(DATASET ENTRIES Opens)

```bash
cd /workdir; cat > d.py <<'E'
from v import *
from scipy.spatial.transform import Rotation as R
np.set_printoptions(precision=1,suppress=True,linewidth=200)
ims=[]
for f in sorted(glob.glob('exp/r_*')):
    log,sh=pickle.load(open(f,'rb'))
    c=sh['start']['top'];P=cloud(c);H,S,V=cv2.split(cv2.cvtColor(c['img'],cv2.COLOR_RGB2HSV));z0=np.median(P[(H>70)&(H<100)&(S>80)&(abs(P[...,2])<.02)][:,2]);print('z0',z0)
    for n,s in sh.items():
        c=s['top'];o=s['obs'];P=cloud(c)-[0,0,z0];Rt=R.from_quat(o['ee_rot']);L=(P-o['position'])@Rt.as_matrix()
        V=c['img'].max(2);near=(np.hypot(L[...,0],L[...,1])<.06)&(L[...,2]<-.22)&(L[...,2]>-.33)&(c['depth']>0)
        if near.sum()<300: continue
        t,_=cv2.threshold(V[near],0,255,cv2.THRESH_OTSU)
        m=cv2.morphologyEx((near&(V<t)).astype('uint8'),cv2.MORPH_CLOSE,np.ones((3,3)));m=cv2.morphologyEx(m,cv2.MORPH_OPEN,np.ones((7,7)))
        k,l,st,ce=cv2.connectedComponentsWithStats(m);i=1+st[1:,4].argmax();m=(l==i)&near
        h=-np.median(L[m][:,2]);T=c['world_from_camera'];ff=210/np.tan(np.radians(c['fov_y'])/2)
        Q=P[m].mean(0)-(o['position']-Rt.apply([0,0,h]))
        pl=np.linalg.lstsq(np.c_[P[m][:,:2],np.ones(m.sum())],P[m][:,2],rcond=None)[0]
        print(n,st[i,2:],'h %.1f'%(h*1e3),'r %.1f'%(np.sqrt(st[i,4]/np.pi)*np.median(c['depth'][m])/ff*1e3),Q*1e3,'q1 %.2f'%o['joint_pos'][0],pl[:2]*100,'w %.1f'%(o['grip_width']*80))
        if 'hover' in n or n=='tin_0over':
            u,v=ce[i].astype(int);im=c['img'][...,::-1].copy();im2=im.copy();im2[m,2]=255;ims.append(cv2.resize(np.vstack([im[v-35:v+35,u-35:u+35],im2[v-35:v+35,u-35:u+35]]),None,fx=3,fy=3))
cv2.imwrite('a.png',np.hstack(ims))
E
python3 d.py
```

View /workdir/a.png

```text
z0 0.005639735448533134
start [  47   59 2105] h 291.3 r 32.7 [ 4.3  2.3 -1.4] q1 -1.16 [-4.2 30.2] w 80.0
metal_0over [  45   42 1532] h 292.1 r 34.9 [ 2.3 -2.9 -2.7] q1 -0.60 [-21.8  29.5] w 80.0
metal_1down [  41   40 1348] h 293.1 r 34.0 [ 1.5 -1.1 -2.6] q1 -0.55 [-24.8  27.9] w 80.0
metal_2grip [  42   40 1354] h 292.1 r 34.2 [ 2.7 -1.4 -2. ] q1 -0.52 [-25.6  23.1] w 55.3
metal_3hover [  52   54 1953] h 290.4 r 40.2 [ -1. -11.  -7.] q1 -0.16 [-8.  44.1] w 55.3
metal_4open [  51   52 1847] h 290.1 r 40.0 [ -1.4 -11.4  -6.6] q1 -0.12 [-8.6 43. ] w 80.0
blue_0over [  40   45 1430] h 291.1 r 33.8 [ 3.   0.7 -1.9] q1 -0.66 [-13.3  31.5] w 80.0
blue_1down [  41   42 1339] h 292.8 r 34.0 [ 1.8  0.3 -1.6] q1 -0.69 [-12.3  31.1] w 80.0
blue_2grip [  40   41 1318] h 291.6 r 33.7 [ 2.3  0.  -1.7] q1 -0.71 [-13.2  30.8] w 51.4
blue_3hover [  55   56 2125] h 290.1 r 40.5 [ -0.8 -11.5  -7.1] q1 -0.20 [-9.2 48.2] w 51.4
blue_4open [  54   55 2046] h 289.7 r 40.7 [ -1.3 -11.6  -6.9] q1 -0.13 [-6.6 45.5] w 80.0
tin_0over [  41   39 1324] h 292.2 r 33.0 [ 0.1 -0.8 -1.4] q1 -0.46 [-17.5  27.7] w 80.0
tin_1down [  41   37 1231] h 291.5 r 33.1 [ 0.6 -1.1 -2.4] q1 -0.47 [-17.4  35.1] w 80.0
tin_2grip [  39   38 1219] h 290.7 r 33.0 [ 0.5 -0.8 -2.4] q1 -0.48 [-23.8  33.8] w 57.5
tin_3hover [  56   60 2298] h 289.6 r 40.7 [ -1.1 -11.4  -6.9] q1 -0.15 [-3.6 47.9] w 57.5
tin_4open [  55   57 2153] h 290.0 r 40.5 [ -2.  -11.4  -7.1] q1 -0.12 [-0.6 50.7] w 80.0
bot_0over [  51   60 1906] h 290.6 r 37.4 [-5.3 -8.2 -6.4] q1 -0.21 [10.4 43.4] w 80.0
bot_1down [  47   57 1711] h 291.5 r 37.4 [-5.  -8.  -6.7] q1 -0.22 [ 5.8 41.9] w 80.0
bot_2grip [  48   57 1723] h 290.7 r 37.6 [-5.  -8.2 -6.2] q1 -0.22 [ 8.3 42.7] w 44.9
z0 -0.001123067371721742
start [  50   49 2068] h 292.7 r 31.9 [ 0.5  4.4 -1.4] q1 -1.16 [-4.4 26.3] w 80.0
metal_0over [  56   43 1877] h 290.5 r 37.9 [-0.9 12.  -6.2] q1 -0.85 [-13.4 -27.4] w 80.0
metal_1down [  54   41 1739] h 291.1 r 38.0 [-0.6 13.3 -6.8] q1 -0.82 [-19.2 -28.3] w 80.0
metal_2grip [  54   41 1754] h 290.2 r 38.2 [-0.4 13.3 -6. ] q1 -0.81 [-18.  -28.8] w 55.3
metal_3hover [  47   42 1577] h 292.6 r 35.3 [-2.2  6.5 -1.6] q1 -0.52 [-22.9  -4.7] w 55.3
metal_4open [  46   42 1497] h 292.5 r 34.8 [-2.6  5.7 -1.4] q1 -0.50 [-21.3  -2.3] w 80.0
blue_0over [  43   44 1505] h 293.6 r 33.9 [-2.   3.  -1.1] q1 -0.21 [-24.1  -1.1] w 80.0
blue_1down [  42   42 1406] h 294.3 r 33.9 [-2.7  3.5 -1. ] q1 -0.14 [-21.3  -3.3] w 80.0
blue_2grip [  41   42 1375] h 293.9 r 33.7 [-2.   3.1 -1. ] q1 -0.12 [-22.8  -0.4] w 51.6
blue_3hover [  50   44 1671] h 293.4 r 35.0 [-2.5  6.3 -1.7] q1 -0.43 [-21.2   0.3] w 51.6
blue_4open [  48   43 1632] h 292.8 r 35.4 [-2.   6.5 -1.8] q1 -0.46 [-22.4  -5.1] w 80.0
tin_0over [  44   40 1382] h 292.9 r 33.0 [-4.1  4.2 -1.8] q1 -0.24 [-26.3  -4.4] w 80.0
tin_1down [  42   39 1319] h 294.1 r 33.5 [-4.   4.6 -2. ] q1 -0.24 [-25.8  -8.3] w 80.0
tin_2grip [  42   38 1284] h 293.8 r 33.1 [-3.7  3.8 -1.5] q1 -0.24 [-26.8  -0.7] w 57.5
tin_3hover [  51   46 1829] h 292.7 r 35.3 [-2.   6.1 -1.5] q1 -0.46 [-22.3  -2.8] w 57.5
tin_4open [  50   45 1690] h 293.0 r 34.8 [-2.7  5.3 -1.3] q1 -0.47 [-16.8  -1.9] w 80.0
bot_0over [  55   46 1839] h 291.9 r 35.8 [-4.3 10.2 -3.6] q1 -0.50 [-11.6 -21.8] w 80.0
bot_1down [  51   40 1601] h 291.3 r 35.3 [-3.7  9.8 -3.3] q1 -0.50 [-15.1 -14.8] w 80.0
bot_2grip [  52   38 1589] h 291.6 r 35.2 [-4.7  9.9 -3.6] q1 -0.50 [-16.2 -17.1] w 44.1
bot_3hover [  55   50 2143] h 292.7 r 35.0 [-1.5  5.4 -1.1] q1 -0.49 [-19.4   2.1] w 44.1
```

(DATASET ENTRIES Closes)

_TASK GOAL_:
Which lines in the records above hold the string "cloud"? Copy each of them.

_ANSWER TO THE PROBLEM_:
    c=sh['start']['top'];P=cloud(c);H,S,V=cv2.split(cv2.cvtColor(c['img'],cv2.COLOR_RGB2HSV));z0=np.median(P[(H>70)&(H<100)&(S>80)&(abs(P[...,2])<.02)][:,2]);print('z0',z0)
        c=s['top'];o=s['obs'];P=cloud(c)-[0,0,z0];Rt=R.from_quat(o['ee_rot']);L=(P-o['position'])@Rt.as_matrix()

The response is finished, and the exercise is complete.